Producer-Director Rich Wargo said of the opportunity to work with Coyote, “I knew going into the session that not only Peter’s extraordinary voice talent, but his keen intellect would make an immeasurable contribution to the program. I was familiar with his range as an actor, and knowing that he was recognized with one of the most influential awards in American writing, I knew that he was not just our voice–but that he could be the heart of the program too. However during the session it became evident I had underestimated. I was floored with his grasp of issues and his personal involvement in such issues. Truly a man of action–not just words. We enjoyed many discussions of the science at White Mountain, about which he had an almost innate understanding. I think you’ll find that this understanding and his unaffected sincerity will resonate in the program.”

Having recently completed the final location taping for the program that included yet another journey to the 14,246′ summit while covering material about a new environmental observatory to be located there, In the Shadow of White Mountain now enters its final phase of post-production.

Frank Powell (l), Director of White Mountain Research Station, and Rich Wargo, Producer/Director of In the Shadow of White Mountain discuss the script at the summit. Note the gloves and warm clothing during the first week of August on a calm, clear, sunny day!
With the Owens Valley and The Sierra Nevada range as a backdrop, Powell is taped by the UCSD-TV crew.

The final weeks of production will include the creation of interpretive graphics and the process of “sweetening” the sound track with music and natural location sound (for an interesting perspective on sound in the White Mountains, see producer’s notes)–and of course the addition of Peter Coyote’s heartfelt narration.

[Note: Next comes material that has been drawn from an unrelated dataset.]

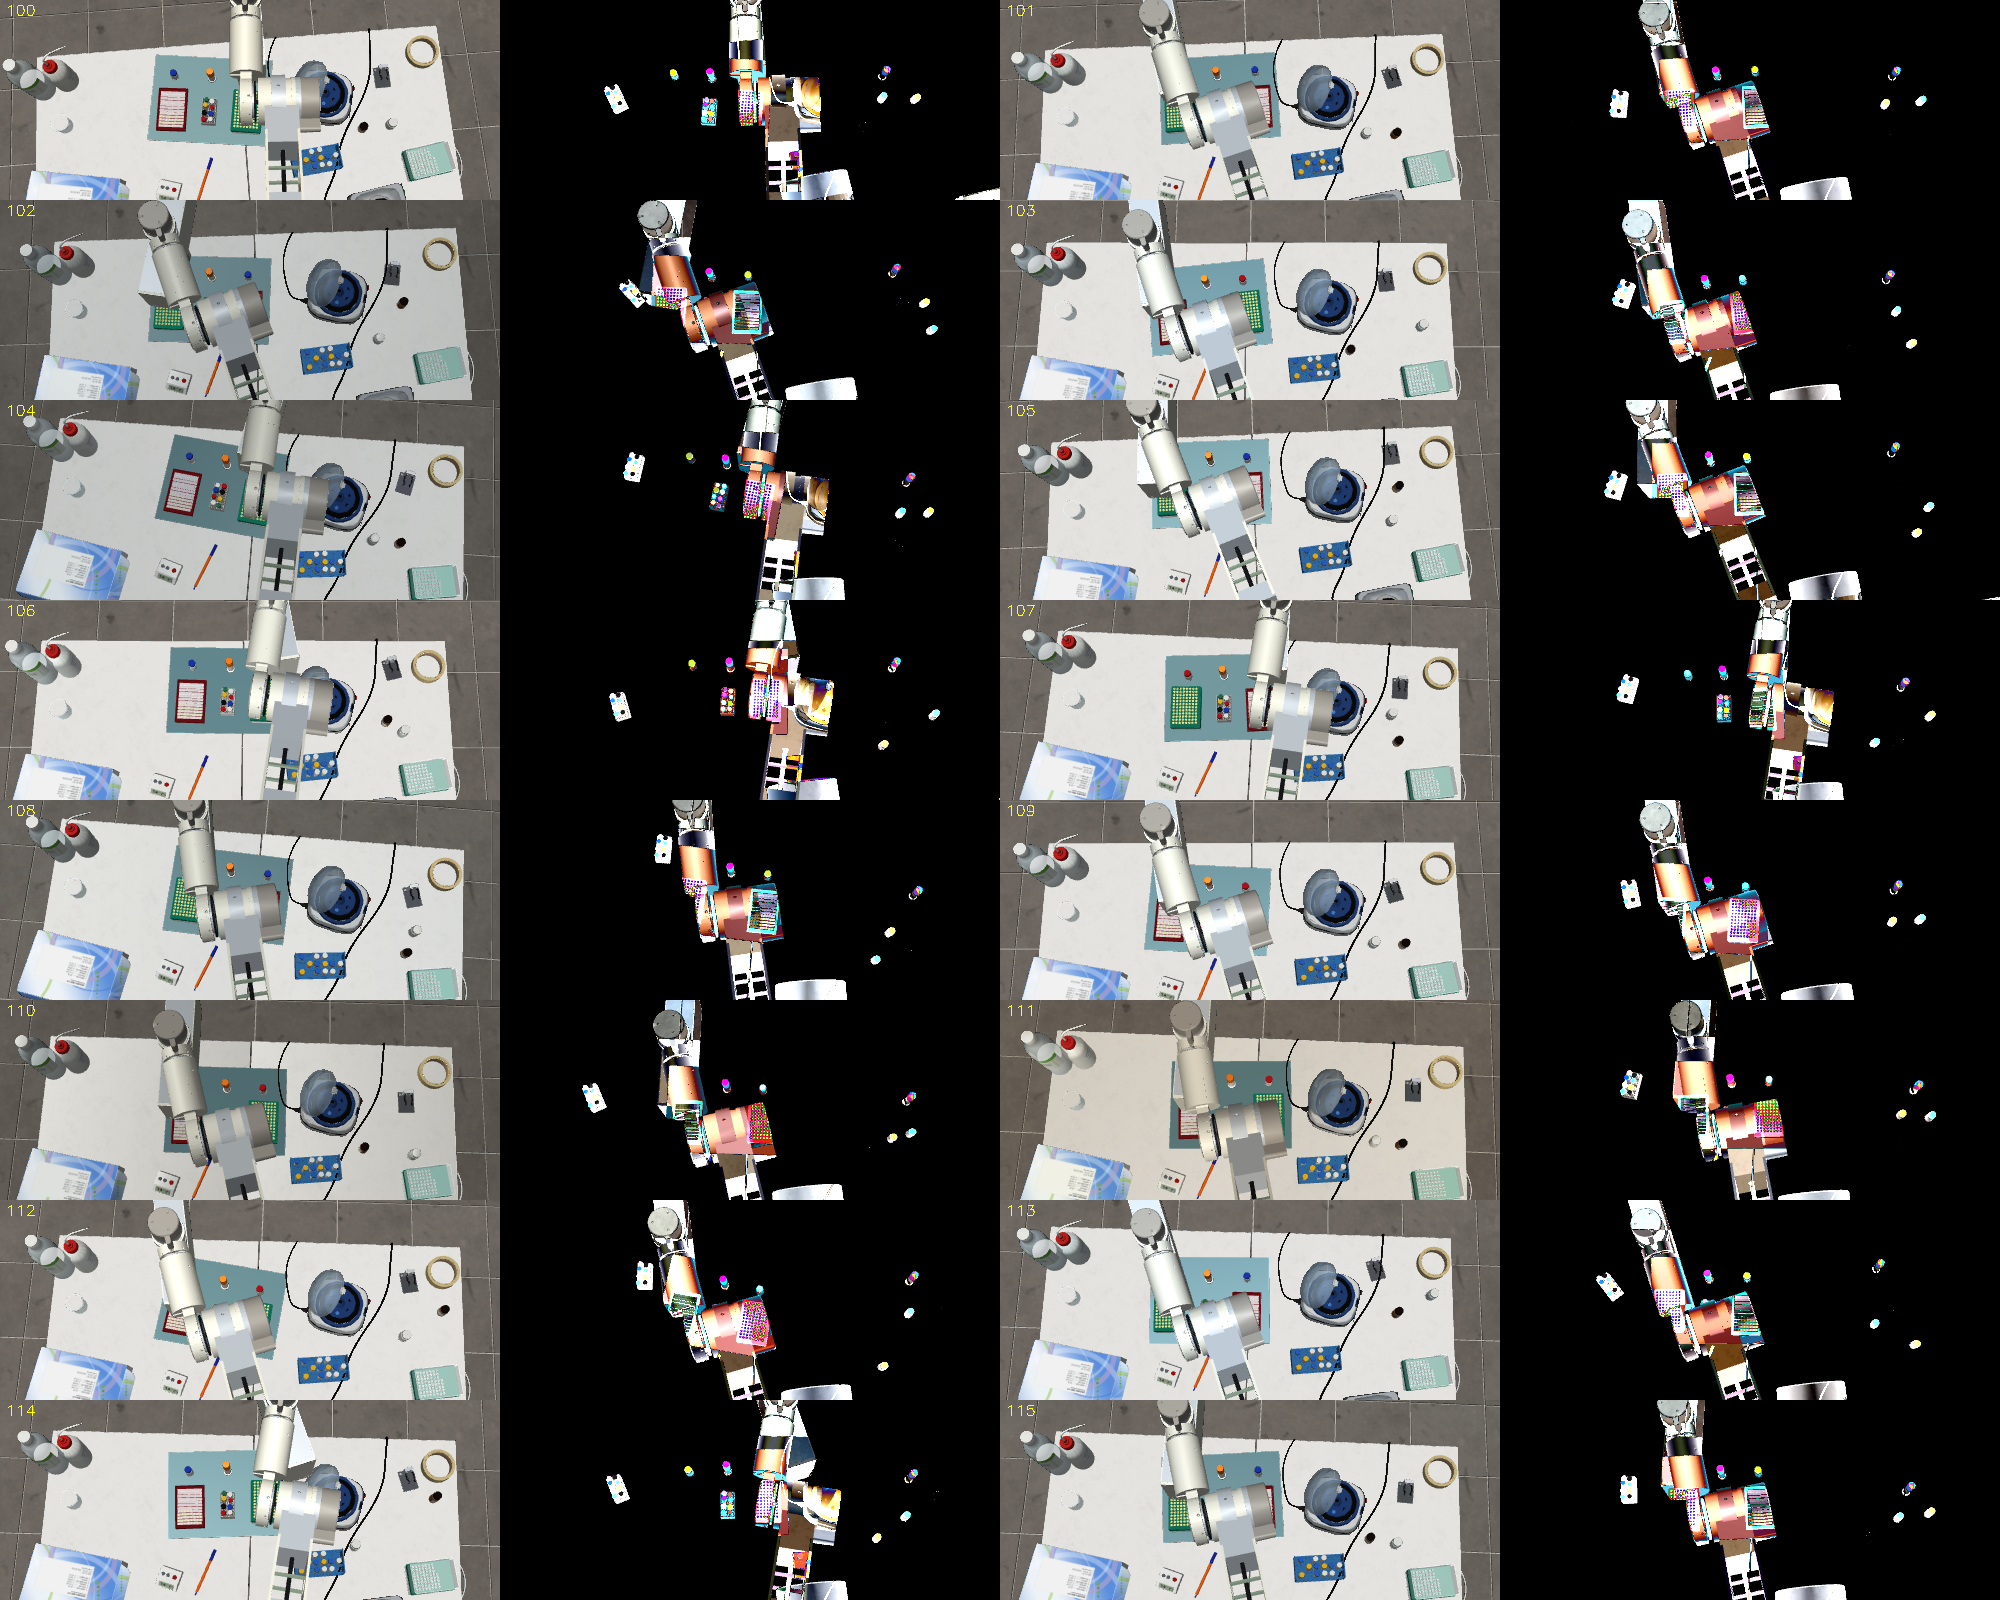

A keyframe from an animation test to depict Beringia, better known as the Pleistocene land-bridge that connected North America and Asia during the last ice-age.

An Extraordinary Land, by Rich Wargo

Working in the White Mountains is extraordinary in a number of ways. Some you can’t avoid, like the demands of working in thin air, and the not-so-subtle effects you experience as you suddenly realize that you aren’t at sea-level.

Some experiences are subtle, demanding patient and passive observation, like the incredible silence that you almost don’t notice–but once you do, is almost other-worldly.

Other experiences are more assertive with one’s senses. For one, the White Mountains are one of the most visually stunning settings anywhere. The whole ensemble of color, light, shadows and textures seems somehow accentuated. Scuttling clouds create an ever-changing mosaic that flows over the rolling landscape. At the height of midday the sky is a searing blue that darkens to a deep azure zenith set firmly in space. At dusk, the mountains bathe in alpenglow and the sunset reflects off of clouds that seem close enough to touch.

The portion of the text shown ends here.